There are other examples that could be cited where presidencies have not succeeded. In the private sector, however, governing boards are generally able to resolve such matters behind the scenes, and thus limit, or avoid entirely, any damage to the university.

I recall one case where a board decided not to renew the sitting president's contract, even though he had been a very effective fund raiser. His crime: He had crossed swords several times with a new and inexperienced board chairman about the academic direction of the university. Nevertheless, the board agreed to a quiet process and a generous severance package in order not to injure the university, especially regarding its ability to recruit a new president.

While cases where the university suffers damage to its reputation cannot be completely eliminated, there are steps that trustees can take to "practice preventive medicine" and avoid the failure of the presidency in the first place, or when a failure does occur, to limit the fallout.

It is now well recognized that pools of candidates for presidencies are becoming smaller. Search committees have to work harder than ever to locate and attract the most talented people available for the job. The best candidates in today's marketplace are demanding, and receiving, multiyear employment contracts and generous levels of compensation.

At the same time, both the trustees and the incoming president should reach a mutual agreement on the goals of the presidency and on an annual evaluation procedure by the board that begins with a self-evaluation by the president. In addition, every five years or so, an outside evaluator with proven expertise should be brought in to review the performance of both the president and the board.

In the case of the University of Tennessee, communications between the president and the board had broken down long before Shumaker was fired.
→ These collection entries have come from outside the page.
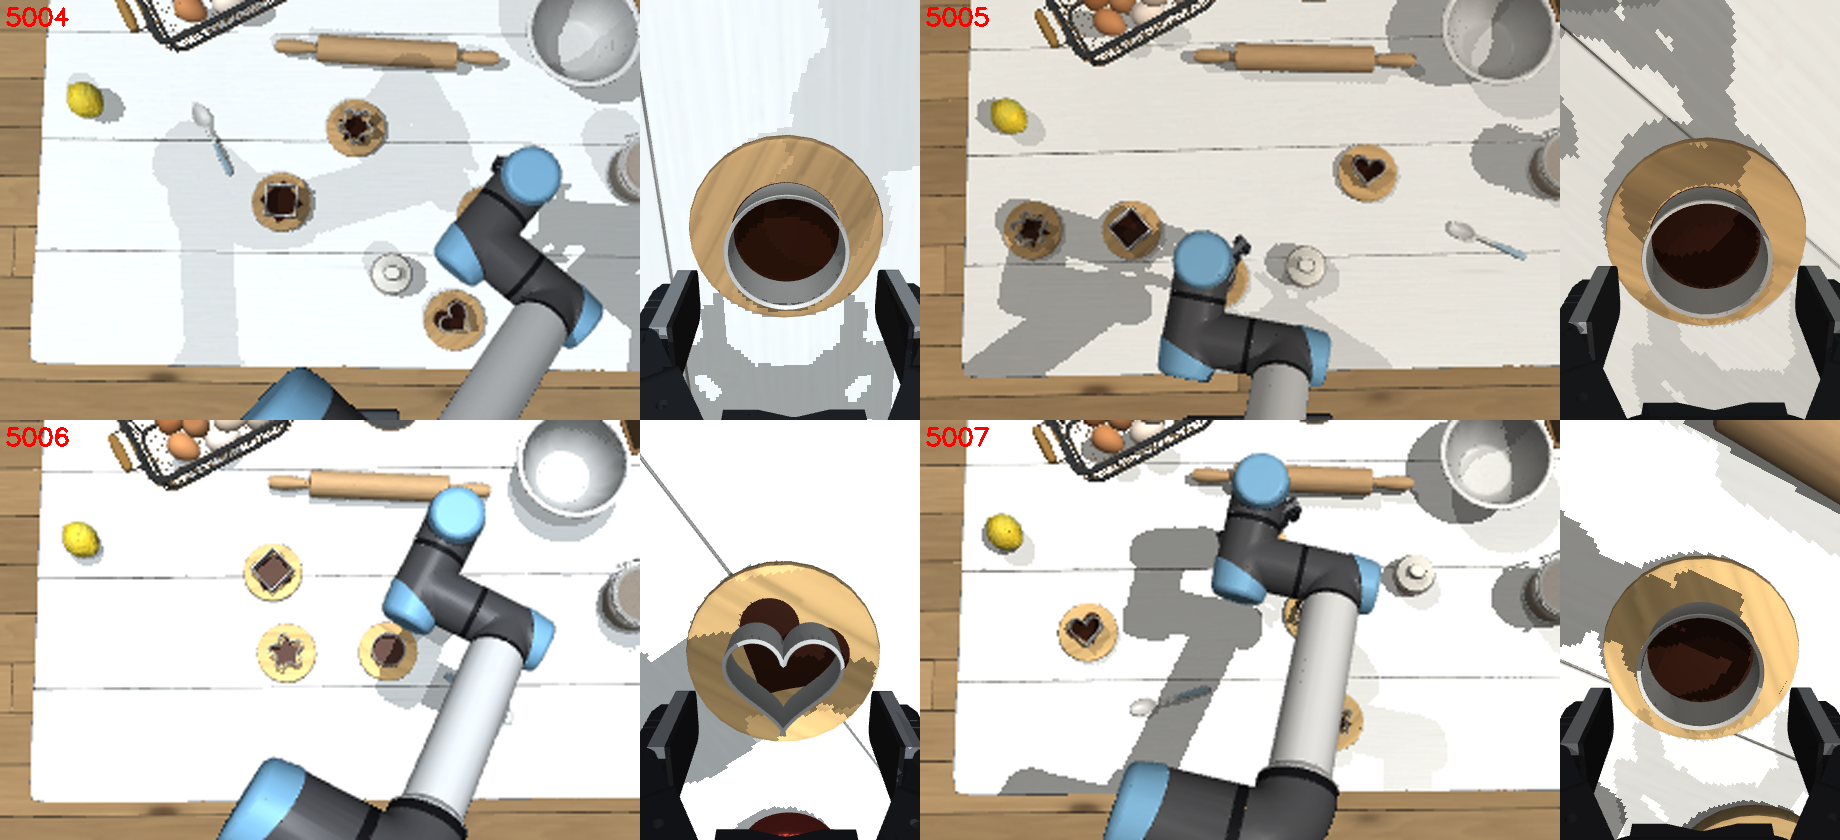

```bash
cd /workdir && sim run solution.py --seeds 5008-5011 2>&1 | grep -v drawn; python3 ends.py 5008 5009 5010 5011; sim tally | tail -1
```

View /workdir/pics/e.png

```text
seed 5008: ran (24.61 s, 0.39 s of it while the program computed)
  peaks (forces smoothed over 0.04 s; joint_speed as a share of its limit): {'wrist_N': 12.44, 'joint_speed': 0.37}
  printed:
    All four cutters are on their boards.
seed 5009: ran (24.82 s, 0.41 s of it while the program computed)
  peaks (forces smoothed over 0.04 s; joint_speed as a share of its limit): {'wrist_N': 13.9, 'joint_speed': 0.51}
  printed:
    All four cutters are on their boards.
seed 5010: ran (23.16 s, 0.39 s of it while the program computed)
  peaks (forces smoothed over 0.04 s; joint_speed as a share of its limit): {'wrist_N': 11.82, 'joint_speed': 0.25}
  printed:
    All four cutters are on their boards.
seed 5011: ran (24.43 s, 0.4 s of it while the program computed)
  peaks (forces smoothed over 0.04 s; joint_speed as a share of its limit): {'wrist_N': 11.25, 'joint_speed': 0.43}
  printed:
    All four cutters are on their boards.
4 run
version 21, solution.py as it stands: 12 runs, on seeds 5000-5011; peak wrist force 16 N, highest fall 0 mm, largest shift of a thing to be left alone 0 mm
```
In my experience, the single most important element of a good relationship between the trustees and the president is frequent, open, and candid communication.
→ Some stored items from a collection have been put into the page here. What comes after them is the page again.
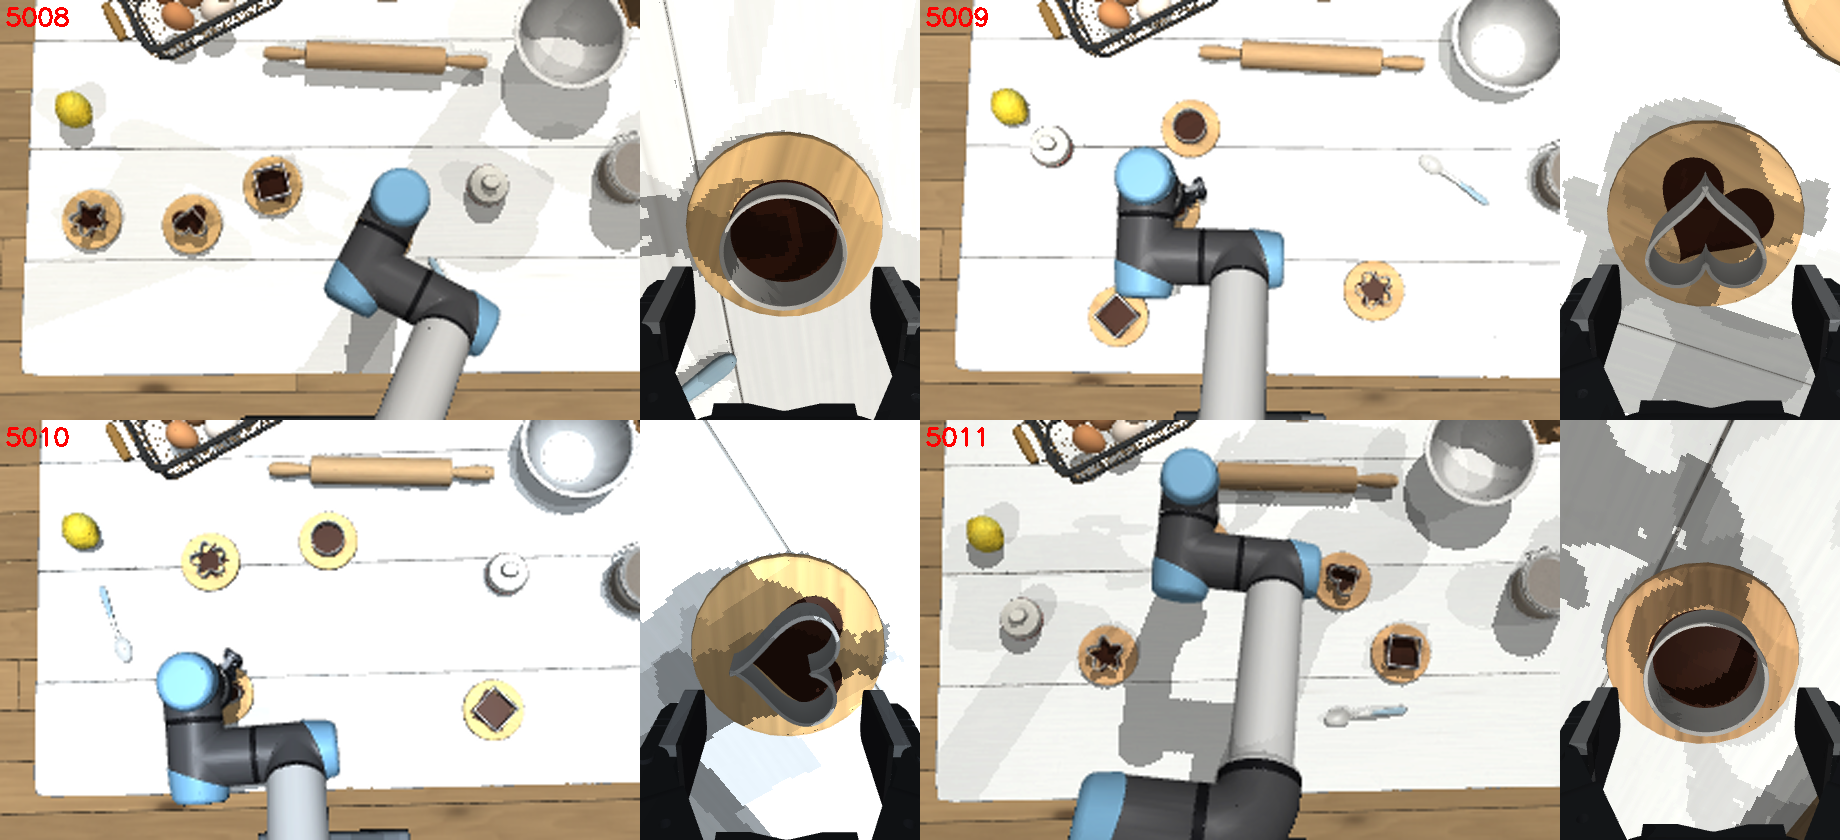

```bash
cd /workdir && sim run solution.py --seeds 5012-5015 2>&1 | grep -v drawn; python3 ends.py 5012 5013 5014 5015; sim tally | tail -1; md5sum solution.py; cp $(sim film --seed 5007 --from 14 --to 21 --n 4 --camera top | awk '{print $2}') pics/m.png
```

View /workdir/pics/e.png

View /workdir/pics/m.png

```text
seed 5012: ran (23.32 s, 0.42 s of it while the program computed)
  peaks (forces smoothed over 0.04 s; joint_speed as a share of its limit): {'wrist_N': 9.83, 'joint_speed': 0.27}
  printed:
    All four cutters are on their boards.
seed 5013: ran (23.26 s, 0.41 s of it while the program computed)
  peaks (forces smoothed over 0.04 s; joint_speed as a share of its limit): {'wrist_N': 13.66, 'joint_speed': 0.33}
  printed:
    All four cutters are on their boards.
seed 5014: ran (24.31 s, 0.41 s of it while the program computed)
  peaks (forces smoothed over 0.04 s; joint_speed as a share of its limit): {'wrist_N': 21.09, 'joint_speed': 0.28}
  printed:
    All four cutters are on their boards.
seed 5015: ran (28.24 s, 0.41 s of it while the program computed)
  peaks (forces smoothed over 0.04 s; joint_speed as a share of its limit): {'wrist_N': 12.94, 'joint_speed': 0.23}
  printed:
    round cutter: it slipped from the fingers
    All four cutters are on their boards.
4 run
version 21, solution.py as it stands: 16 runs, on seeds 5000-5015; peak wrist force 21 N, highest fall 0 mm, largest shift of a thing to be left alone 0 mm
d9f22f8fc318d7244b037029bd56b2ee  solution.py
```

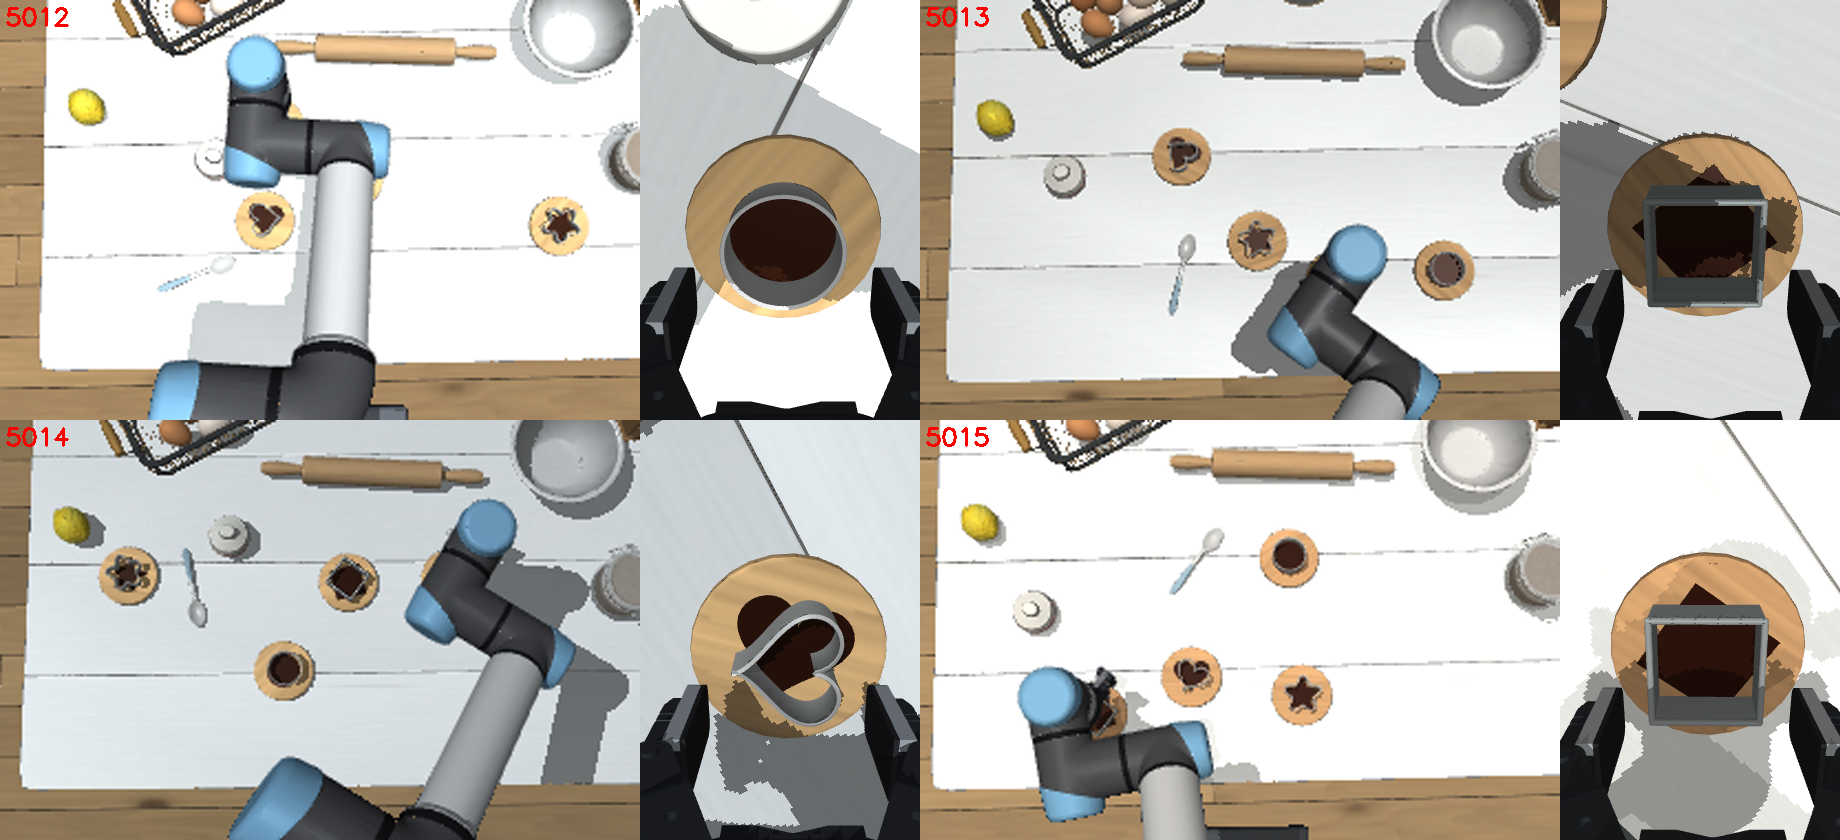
While I believe the president should take the initiative on that score, procedures should be put in place before a new president arrives that guarantee that communication between the board and the president will be frequent.
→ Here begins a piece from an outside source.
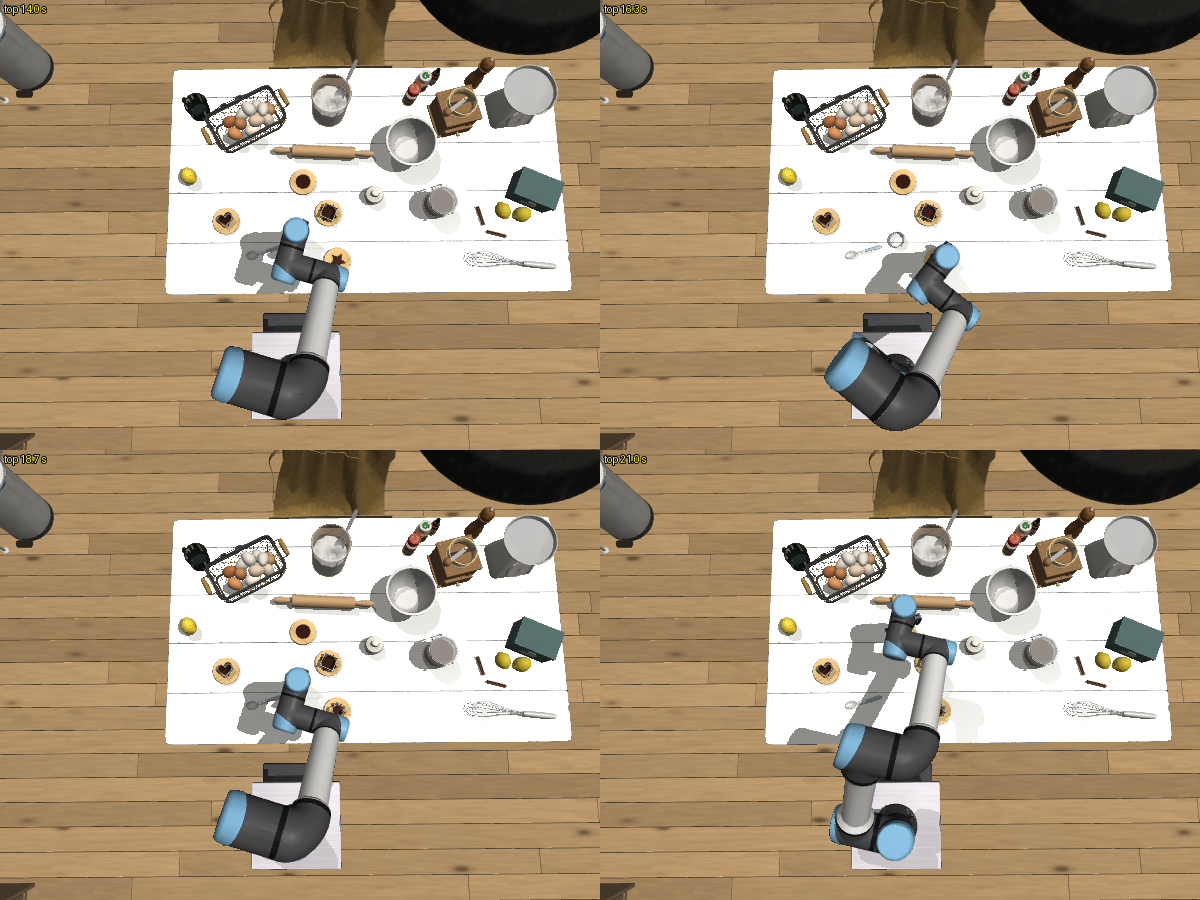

Even if the trustees have chosen carefully, and even if they have done everything that they could to make a presidency work, there are occasions when a president simply cannot or will not live up to the expectations of his or her board. In those instances, it is extremely important for a board not to overreact, or to act precipitously, but rather to meet with its legal and public-relations advisers to draw up a plan that will result in the president's leaving according to a time frame of the board's choosing, but also in a manner that avoids damage to the university's reputation.

Trustees should understand that almost immediately after firing an unsuccessful president, they will be in the marketplace to recruit a successor. Highly qualified candidates will not be interested in applying for the presidency of a university where the board is perceived to be unsupportive of the president, arbitrary in its decisions, or punitive.

Where there is to be a termination, what should a reasonable separation package include? If that matter is not covered in the president's employment contract, industry standard usually includes as much notice as possible, severance pay equal to a year's salary or even two years' worth, as well as a mutual nondisparagement agreement whereby both sides agree not to say anything negative about the other.

There may also be a need to negotiate a "transition package" for the outgoing president that will include such elements as moving expenses and outplacement assistance. A president who has been terminated should not be permitted to remain on the campus.

While firing the president is one of the most unpleasant tasks a board can face, there are ways in which a presidency can be terminated that limit the damage that can result from a public blow-up.

Raymond D. Cotton is a lawyer in Washington who specializes in presidential contracts and compensation matters.